Sourdough turmeric and onion bread step-by-step recipe with photos.
The slight tang from the sourdough when combined with caramalised onions and earthy turmeric makes this bright sourdough bread absolutely delightful. This ‘Indianised’ flavour of sourdough tastes absolutely divine when slathered with a generous helping of butter.
I have shared earlier how to make the no-knead sourdough bread. This bread is a slight variation of the same with the addition of onions and turmeric. The caramalised onions and earthy turmeric, when baked in the naturally leavened bread, tastes so wonderful.
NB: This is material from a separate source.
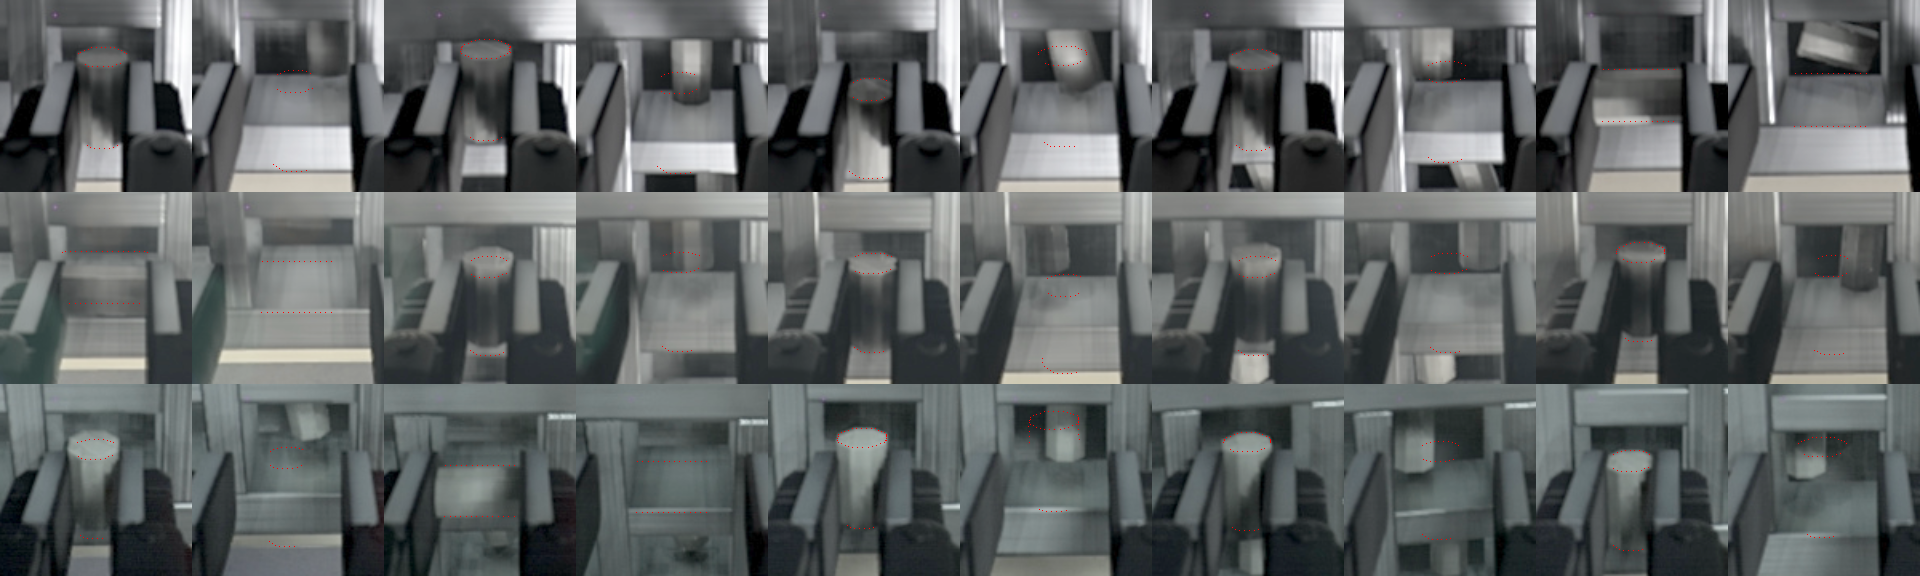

You may choose to increase or reduce the amount of turmeric depending on your preference.
See the recipe for basic no-knead sourdough bread here.
FEW KEY THINGS TO REMEMBER WHEN MAKING SOURDOUGH TURMERIC ONION BREAD:
- The addition of turmeric gives a beautiful golden colour to the bread. I add 2 tsp of turmeric powder which makes this bread very bright and gives a distinctive turmeric flavour. Add less if you prefer a mild turmeric flavour.
- Make sure the onions are caramelised but not burnt.
- Handle the dough carefully while doing stretch and fold, given the onions may make it slightly tricky to handle.
- Make sure the starter is active. The night before you plan to make the dough, take the starter from the fridge and feed it in 1:1:1 ratio of starter:flour:water. See the detailed process here.
- I have made this sourdough with bread flour, but you can choose any flour – example, a combination of plain flour and whole wheat flour.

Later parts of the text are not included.